By Ian Swanson - 07/30/09 03:35 PM EDT
The report, from New York Attorney General Andrew Cuomo's office, found that two bailed-out institutions, Citigroup and Merrill Lynch, suffered about $27 billion in combined losses last year but still paid out nearly $9 billion in bonuses. The two companies received $55 billion in money through the Troubled Asset Relief Program, according to the report.
Cuomo's report concludes that "even a cursory examination of data suggests that in these challenging economic times, compensation for bank employees has become unmoored from banks' financial performance."
The report said compensation packages should be designed to promote long-term, sustainable growth.
In a letter to Cuomo on Thursday, House Oversight and Government Reform Committee Chairman Edolphus Towns (D-N.Y.) said he agreed with the report's conclusions, adding that they matched what congressional investigations have discovered.
He said executive compensation policies at companies that were bailed out by the government were a "major driver of risky decisions" that led directly to the financial crisis, and invited Cuomo to testify at the September hearing along with Ken Feinberg, the Obama administration's executive pay "czar."
Cuomo's report said private firms should better police executive pay, and warned that if they do not, the government should step in:
"If the private sector does not act, such reform should be discussed as part of the federal regulatory reform effort and, where appropriate, taken into account by the Obama administration's pay czar."
Congress flirted with passing legislation earlier this year that would have tried to claw back bonuses paid to employees of AIG, an insurer at the heart of the financial crisis. The House approved legislation to tax those bonuses, but the bill died in the Senate.
The House is moving forward with legislation that would give shareholders an annual vote on executive pay, but that bill would not place any limits on such pay.
Towns said Cuomo's report on executive pay at companies receiving taxpayer bailouts was "shocking and appalling."

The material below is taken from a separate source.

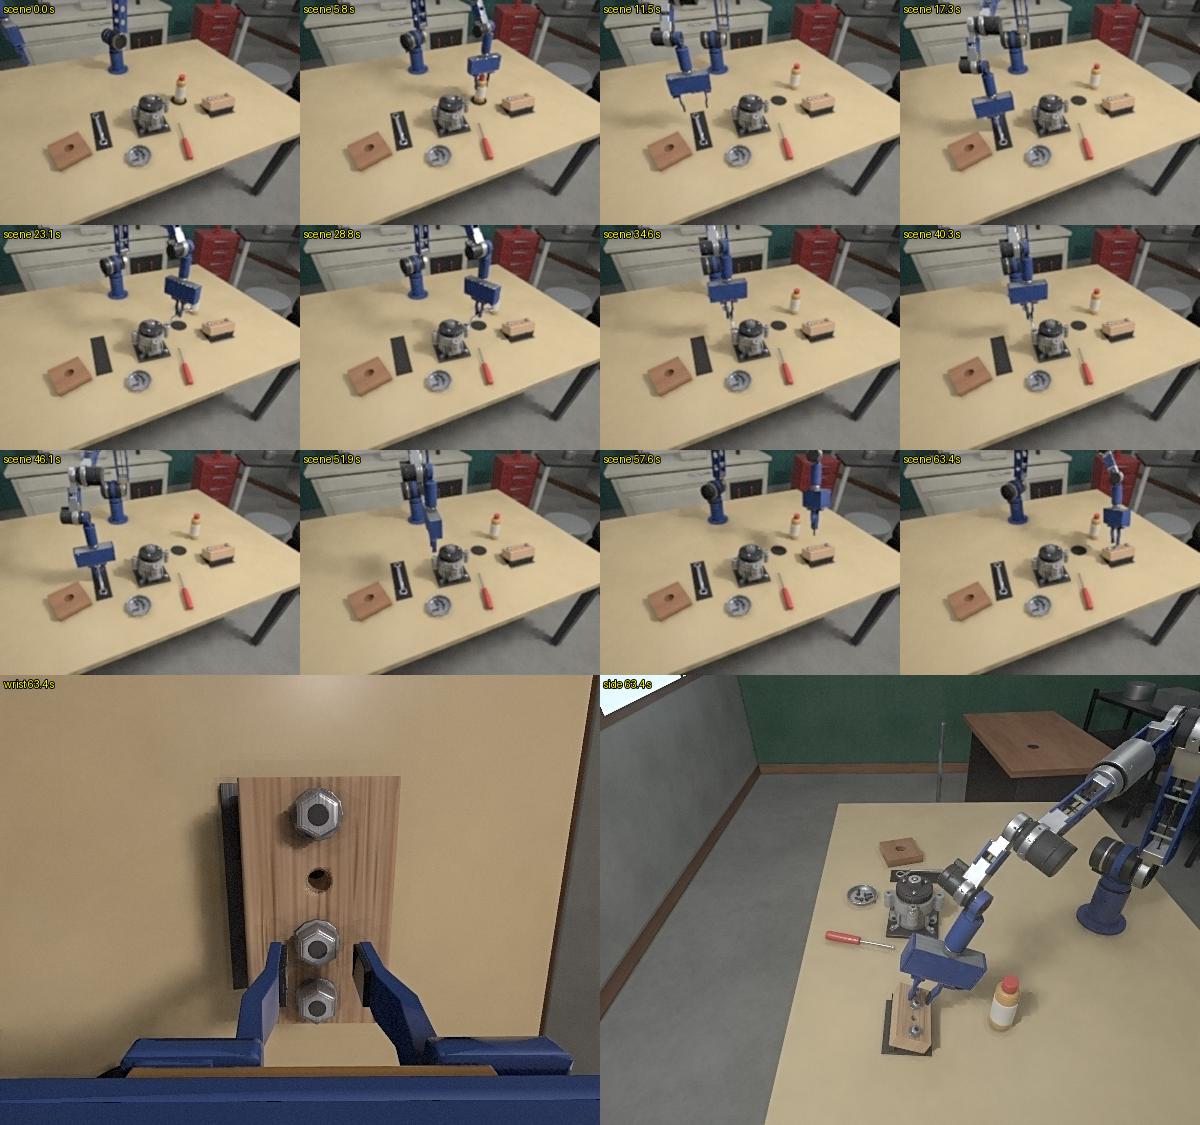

"Companies that only months ago were facing bankruptcy and sought the help of the federal government are now paying out billions in compensation and in some cases without reimbursing taxpayers," Towns said in a release.
"This egregious behavior proves that Wall Street still doesn't get that times have changed and the old way of paying executives is long gone."
He also offered a full endorsement of Cuomo's conclusion that "there is no rhyme or reason to executive pay — it had no relation to executive performance, no relation to managing risk and no relation to company performance."